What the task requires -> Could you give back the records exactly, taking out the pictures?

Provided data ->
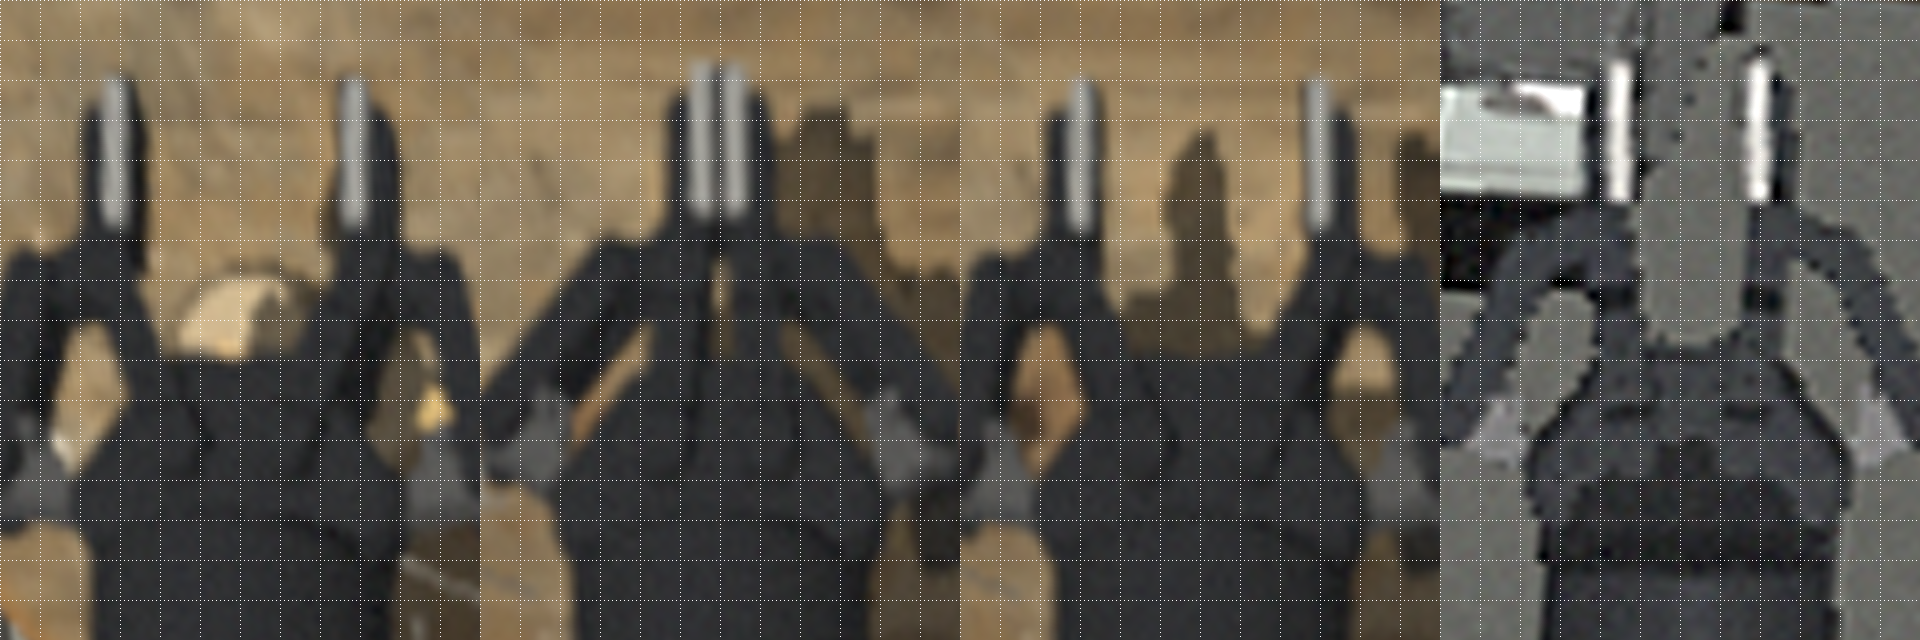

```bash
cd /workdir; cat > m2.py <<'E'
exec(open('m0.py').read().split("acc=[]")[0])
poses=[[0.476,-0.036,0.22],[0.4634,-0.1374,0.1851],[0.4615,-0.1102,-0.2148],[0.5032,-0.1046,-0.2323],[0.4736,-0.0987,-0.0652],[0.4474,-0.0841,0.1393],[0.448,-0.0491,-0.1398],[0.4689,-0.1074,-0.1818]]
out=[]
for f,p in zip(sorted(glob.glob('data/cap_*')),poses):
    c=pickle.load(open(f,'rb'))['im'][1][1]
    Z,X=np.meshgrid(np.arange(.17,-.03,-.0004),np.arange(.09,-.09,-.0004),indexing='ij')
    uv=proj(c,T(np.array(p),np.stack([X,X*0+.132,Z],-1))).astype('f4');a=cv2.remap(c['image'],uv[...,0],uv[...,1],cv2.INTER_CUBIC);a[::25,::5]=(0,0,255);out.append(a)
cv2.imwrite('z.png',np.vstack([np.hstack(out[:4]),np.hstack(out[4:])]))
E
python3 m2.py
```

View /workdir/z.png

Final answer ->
```bash
cd /workdir; cat > m2.py <<'E'
exec(open('m0.py').read().split("acc=[]")[0])
poses=[[0.476,-0.036,0.22],[0.4634,-0.1374,0.1851],[0.4615,-0.1102,-0.2148],[0.5032,-0.1046,-0.2323],[0.4736,-0.0987,-0.0652],[0.4474,-0.0841,0.1393],[0.448,-0.0491,-0.1398],[0.4689,-0.1074,-0.1818]]
out=[]
for f,p in zip(sorted(glob.glob('data/cap_*')),poses):
    c=pickle.load(open(f,'rb'))['im'][1][1]
    Z,X=np.meshgrid(np.arange(.17,-.03,-.0004),np.arange(.09,-.09,-.0004),indexing='ij')
    uv=proj(c,T(np.array(p),np.stack([X,X*0+.132,Z],-1))).astype('f4');a=cv2.remap(c['image'],uv[...,0],uv[...,1],cv2.INTER_CUBIC);a[::25,::5]=(0,0,255);out.append(a)
cv2.imwrite('z.png',np.vstack([np.hstack(out[:4]),np.hstack(out[4:])]))
E
python3 m2.py
```

View /workdir/z.png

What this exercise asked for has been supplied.